Otto miliardari nel mondo hanno la stessa ricchezza di 3,6 miliardi di persone. Il rapporto Oxfam ci informa di una dato impietoso, impossibile da concepire per la portata dello squilibrio. La bilancia pende drasticamente da un lato, riempiendo le tasche di un’esigua minoranza di miliardari della moneta attuale, il potere. Le disuguaglianze sociali sono la naturale conseguenza di tale disparità economica, riconsegnando dunque determinati ruoli sociali alla varie componenti. Solo attraverso ciò si delineano le figure in gioco, si determinano le persone in base al reddito, alla propria posizione da soggettività in mezzo ad altre soggettività  immerse in una logica competitiva.

La corsa al guadagno diventa ragione di vita e ragione dei popoli imponendosi come legge globale, interiorizzando la prospettiva capitalistica nell’ideale umano. L’ideale che diventa ossessione, il guadagno utile e necessario diventa desiderio e bramosia di qualcosa di più, sempre di più, guadagnare per guadagnare. Poste tali dinamiche economiche vanno considerate anche le differenti condizioni socio-culturali nel panorama mondiale. Difatti il capitale si centralizza, si accumula nei grandi centri, risucchiato dalle zone ricche di risorse da derubare e saccheggiare fin dai tempi delle prime colonie. Decentramento e creazione di disparità diventano una realtà sempre più evidente ed è la base della disparità data dalle otto persone in rapporto ai 3,6 miliardi citati ad inizio articolo.
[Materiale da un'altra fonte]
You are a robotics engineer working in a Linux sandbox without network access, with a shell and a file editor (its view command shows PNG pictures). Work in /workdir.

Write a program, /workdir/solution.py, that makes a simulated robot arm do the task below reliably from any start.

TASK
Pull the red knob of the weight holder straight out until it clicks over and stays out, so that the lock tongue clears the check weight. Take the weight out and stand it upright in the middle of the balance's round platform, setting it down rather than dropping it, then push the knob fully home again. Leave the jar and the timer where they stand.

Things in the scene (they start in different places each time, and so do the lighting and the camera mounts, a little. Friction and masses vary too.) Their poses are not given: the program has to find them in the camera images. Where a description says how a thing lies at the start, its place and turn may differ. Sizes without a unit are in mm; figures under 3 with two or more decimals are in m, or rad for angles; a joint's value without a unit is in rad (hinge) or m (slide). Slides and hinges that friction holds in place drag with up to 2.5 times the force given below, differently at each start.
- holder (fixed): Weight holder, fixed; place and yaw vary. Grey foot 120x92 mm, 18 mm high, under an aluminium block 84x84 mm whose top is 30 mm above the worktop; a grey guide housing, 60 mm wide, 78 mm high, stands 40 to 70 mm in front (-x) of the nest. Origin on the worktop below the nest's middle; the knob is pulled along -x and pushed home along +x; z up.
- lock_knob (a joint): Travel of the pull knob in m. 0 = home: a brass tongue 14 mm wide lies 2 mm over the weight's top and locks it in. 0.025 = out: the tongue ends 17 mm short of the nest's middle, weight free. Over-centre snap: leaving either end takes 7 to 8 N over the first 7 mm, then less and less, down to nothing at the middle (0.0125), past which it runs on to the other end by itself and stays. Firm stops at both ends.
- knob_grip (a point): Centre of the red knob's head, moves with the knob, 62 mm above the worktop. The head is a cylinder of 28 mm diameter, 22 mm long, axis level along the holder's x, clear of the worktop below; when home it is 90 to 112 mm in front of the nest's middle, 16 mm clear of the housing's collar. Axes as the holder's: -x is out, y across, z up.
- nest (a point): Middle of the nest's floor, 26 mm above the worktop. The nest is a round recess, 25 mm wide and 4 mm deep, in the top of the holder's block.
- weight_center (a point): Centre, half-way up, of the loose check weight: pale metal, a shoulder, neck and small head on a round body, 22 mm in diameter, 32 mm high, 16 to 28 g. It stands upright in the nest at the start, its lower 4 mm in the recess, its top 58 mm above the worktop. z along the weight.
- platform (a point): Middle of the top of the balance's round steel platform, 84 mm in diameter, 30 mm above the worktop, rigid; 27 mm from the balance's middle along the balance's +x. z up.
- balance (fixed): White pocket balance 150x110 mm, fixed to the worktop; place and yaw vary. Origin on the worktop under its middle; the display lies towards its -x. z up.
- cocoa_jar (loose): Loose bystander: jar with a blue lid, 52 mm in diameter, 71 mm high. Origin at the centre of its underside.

La differenza di condizione sociale stabilisce ruoli, scrive copioni per i vari attori in scena. Servo e Padrone e non sono più delle fantasie letterarie o figure hegeliane de La fenomenologia dello spirito. Difatti la dialettica si instaura effettivamente, la condizione di sfruttamento è da identificarsi con chi è stato derubato, con chi si è ritrovato inferiore economicamente e socialmente a quelle otto persone che detengono il potere, ovvero la componente rappresentata dal Padrone. Le due figure sono assolutamente attuali anche in virtù delle condizioni lavorative che prevedono un lavoratore assoggettato ad un datore di lavoro. Proseguendo per questa linea, infatti, il rapporto dialettico tra le due figure che sono in contatto per uno scambio di servizi e benefici, si evidenzia la dipendenza che emerge da entrambe le fazioni. La dipendenza data da un servo che è pronto a compiere quel determinato lavoro poiché potrebbe trattarsi della sua unica possibilità rimasta. La dipendenza data da un padrone che, magari, non sa svolgere un lavoro e la possibilità economica lo rende assoggettato e sostenuto dal frutto del lavoro del suo sottoposto.

Disperazione e pigrizia agiata si equilibrano, trovano realtà e non solo teoresi nel fenomeno dell’immigrazione e della condizione di disoccupazione che attanaglia i vari paesi europei. La crisi economica, in molti casi, porta ad un abbassamento delle aspettative, ad un’accettazione di condizioni di sfruttamento e di inferiorizzazione e il farsi servo di migranti in fuga da un paese in guerra o privo di condizioni favorevoli e di giovani in seria difficoltà nell’approccio al mondo del lavoro. Dunque un semplice squilibrio dato da un’ambizione umana sempre crescente riesuma personaggi che pensavamo esistessero solo all’interno delle favole e dei racconti capaci di farci volare con la fantasia quali il “buono” ed il “cattivo”.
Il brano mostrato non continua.